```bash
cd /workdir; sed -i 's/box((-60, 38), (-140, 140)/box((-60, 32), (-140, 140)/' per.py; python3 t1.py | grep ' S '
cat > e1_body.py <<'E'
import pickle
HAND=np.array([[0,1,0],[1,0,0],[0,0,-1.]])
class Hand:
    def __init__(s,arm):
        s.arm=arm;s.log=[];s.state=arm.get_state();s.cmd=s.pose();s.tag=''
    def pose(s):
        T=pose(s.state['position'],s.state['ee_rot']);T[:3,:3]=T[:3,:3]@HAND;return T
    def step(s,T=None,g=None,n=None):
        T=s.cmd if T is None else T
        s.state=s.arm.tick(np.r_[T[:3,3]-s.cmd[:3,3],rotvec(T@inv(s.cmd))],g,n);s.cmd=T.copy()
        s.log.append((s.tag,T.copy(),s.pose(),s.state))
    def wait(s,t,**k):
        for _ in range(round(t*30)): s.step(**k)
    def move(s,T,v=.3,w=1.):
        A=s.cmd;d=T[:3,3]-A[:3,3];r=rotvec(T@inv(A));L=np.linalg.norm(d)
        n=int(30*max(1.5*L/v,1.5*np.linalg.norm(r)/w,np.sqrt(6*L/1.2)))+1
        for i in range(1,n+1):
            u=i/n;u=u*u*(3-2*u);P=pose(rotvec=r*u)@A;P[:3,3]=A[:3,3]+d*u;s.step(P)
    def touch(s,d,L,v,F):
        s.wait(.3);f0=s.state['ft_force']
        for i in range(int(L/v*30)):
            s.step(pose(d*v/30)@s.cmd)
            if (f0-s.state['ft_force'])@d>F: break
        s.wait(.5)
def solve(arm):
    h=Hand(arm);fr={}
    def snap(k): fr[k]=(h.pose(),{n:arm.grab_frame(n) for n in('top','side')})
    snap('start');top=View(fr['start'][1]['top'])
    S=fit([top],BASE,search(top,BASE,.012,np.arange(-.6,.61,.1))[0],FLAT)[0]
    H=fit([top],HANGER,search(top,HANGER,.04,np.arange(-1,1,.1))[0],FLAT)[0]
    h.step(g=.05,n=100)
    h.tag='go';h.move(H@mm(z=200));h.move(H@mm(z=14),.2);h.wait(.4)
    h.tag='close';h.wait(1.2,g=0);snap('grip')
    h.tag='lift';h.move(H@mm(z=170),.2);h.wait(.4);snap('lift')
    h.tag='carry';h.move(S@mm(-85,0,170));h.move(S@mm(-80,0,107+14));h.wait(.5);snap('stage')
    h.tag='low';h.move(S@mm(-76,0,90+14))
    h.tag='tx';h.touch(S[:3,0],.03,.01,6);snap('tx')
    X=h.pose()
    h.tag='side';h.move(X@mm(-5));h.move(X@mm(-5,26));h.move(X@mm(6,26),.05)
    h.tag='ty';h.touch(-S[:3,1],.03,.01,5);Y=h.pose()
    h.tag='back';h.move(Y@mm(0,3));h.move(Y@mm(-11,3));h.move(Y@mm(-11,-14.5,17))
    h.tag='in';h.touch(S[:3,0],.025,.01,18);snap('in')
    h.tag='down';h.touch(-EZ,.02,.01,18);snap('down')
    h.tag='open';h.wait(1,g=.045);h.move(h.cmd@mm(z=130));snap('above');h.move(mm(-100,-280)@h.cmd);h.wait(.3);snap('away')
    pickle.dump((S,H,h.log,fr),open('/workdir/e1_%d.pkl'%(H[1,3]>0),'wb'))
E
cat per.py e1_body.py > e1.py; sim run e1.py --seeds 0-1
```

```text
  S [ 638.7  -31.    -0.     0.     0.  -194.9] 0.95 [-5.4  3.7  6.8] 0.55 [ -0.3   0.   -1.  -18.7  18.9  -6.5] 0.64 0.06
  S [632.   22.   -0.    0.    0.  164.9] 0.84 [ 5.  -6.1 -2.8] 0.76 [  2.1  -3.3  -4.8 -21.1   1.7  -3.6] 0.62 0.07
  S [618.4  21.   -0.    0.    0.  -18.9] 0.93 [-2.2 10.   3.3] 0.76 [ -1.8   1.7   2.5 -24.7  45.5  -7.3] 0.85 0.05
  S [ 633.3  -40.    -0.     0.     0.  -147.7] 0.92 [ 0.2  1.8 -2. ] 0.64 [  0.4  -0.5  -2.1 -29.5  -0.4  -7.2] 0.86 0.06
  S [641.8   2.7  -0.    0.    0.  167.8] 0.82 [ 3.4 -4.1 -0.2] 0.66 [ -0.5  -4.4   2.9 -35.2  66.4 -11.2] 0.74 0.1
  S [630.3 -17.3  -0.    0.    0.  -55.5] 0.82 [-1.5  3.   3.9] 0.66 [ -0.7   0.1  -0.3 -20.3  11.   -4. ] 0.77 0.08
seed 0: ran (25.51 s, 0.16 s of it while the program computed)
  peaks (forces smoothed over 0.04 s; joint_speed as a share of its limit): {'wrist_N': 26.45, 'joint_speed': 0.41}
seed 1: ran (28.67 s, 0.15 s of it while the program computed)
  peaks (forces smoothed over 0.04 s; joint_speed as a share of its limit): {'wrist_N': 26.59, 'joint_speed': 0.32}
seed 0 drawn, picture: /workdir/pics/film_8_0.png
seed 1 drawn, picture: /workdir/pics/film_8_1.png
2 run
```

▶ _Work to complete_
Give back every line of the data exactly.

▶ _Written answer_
```bash
cd /workdir; sed -i 's/box((-60, 38), (-140, 140)/box((-60, 32), (-140, 140)/' per.py; python3 t1.py | grep ' S '
cat > e1_body.py <<'E'
import pickle
HAND=np.array([[0,1,0],[1,0,0],[0,0,-1.]])
class Hand:
    def __init__(s,arm):
        s.arm=arm;s.log=[];s.state=arm.get_state();s.cmd=s.pose();s.tag=''
    def pose(s):
        T=pose(s.state['position'],s.state['ee_rot']);T[:3,:3]=T[:3,:3]@HAND;return T
    def step(s,T=None,g=None,n=None):
        T=s.cmd if T is None else T
        s.state=s.arm.tick(np.r_[T[:3,3]-s.cmd[:3,3],rotvec(T@inv(s.cmd))],g,n);s.cmd=T.copy()
        s.log.append((s.tag,T.copy(),s.pose(),s.state))
    def wait(s,t,**k):
        for _ in range(round(t*30)): s.step(**k)
    def move(s,T,v=.3,w=1.):
        A=s.cmd;d=T[:3,3]-A[:3,3];r=rotvec(T@inv(A));L=np.linalg.norm(d)
        n=int(30*max(1.5*L/v,1.5*np.linalg.norm(r)/w,np.sqrt(6*L/1.2)))+1
        for i in range(1,n+1):
            u=i/n;u=u*u*(3-2*u);P=pose(rotvec=r*u)@A;P[:3,3]=A[:3,3]+d*u;s.step(P)
    def touch(s,d,L,v,F):
        s.wait(.3);f0=s.state['ft_force']
        for i in range(int(L/v*30)):
            s.step(pose(d*v/30)@s.cmd)
            if (f0-s.state['ft_force'])@d>F: break
        s.wait(.5)
def solve(arm):
    h=Hand(arm);fr={}
    def snap(k): fr[k]=(h.pose(),{n:arm.grab_frame(n) for n in('top','side')})
    snap('start');top=View(fr['start'][1]['top'])
    S=fit([top],BASE,search(top,BASE,.012,np.arange(-.6,.61,.1))[0],FLAT)[0]
    H=fit([top],HANGER,search(top,HANGER,.04,np.arange(-1,1,.1))[0],FLAT)[0]
    h.step(g=.05,n=100)
    h.tag='go';h.move(H@mm(z=200));h.move(H@mm(z=14),.2);h.wait(.4)
    h.tag='close';h.wait(1.2,g=0);snap('grip')
    h.tag='lift';h.move(H@mm(z=170),.2);h.wait(.4);snap('lift')
    h.tag='carry';h.move(S@mm(-85,0,170));h.move(S@mm(-80,0,107+14));h.wait(.5);snap('stage')
    h.tag='low';h.move(S@mm(-76,0,90+14))
    h.tag='tx';h.touch(S[:3,0],.03,.01,6);snap('tx')
    X=h.pose()
    h.tag='side';h.move(X@mm(-5));h.move(X@mm(-5,26));h.move(X@mm(6,26),.05)
    h.tag='ty';h.touch(-S[:3,1],.03,.01,5);Y=h.pose()
    h.tag='back';h.move(Y@mm(0,3));h.move(Y@mm(-11,3));h.move(Y@mm(-11,-14.5,17))
    h.tag='in';h.touch(S[:3,0],.025,.01,18);snap('in')
    h.tag='down';h.touch(-EZ,.02,.01,18);snap('down')
    h.tag='open';h.wait(1,g=.045);h.move(h.cmd@mm(z=130));snap('above');h.move(mm(-100,-280)@h.cmd);h.wait(.3);snap('away')
    pickle.dump((S,H,h.log,fr),open('/workdir/e1_%d.pkl'%(H[1,3]>0),'wb'))
E
cat per.py e1_body.py > e1.py; sim run e1.py --seeds 0-1
```

```text
  S [ 638.7  -31.    -0.     0.     0.  -194.9] 0.95 [-5.4  3.7  6.8] 0.55 [ -0.3   0.   -1.  -18.7  18.9  -6.5] 0.64 0.06
  S [632.   22.   -0.    0.    0.  164.9] 0.84 [ 5.  -6.1 -2.8] 0.76 [  2.1  -3.3  -4.8 -21.1   1.7  -3.6] 0.62 0.07
  S [618.4  21.   -0.    0.    0.  -18.9] 0.93 [-2.2 10.   3.3] 0.76 [ -1.8   1.7   2.5 -24.7  45.5  -7.3] 0.85 0.05
  S [ 633.3  -40.    -0.     0.     0.  -147.7] 0.92 [ 0.2  1.8 -2. ] 0.64 [  0.4  -0.5  -2.1 -29.5  -0.4  -7.2] 0.86 0.06
  S [641.8   2.7  -0.    0.    0.  167.8] 0.82 [ 3.4 -4.1 -0.2] 0.66 [ -0.5  -4.4   2.9 -35.2  66.4 -11.2] 0.74 0.1
  S [630.3 -17.3  -0.    0.    0.  -55.5] 0.82 [-1.5  3.   3.9] 0.66 [ -0.7   0.1  -0.3 -20.3  11.   -4. ] 0.77 0.08
seed 0: ran (25.51 s, 0.16 s of it while the program computed)
  peaks (forces smoothed over 0.04 s; joint_speed as a share of its limit): {'wrist_N': 26.45, 'joint_speed': 0.41}
seed 1: ran (28.67 s, 0.15 s of it while the program computed)
  peaks (forces smoothed over 0.04 s; joint_speed as a share of its limit): {'wrist_N': 26.59, 'joint_speed': 0.32}
seed 0 drawn, picture: /workdir/pics/film_8_0.png
seed 1 drawn, picture: /workdir/pics/film_8_1.png
2 run
```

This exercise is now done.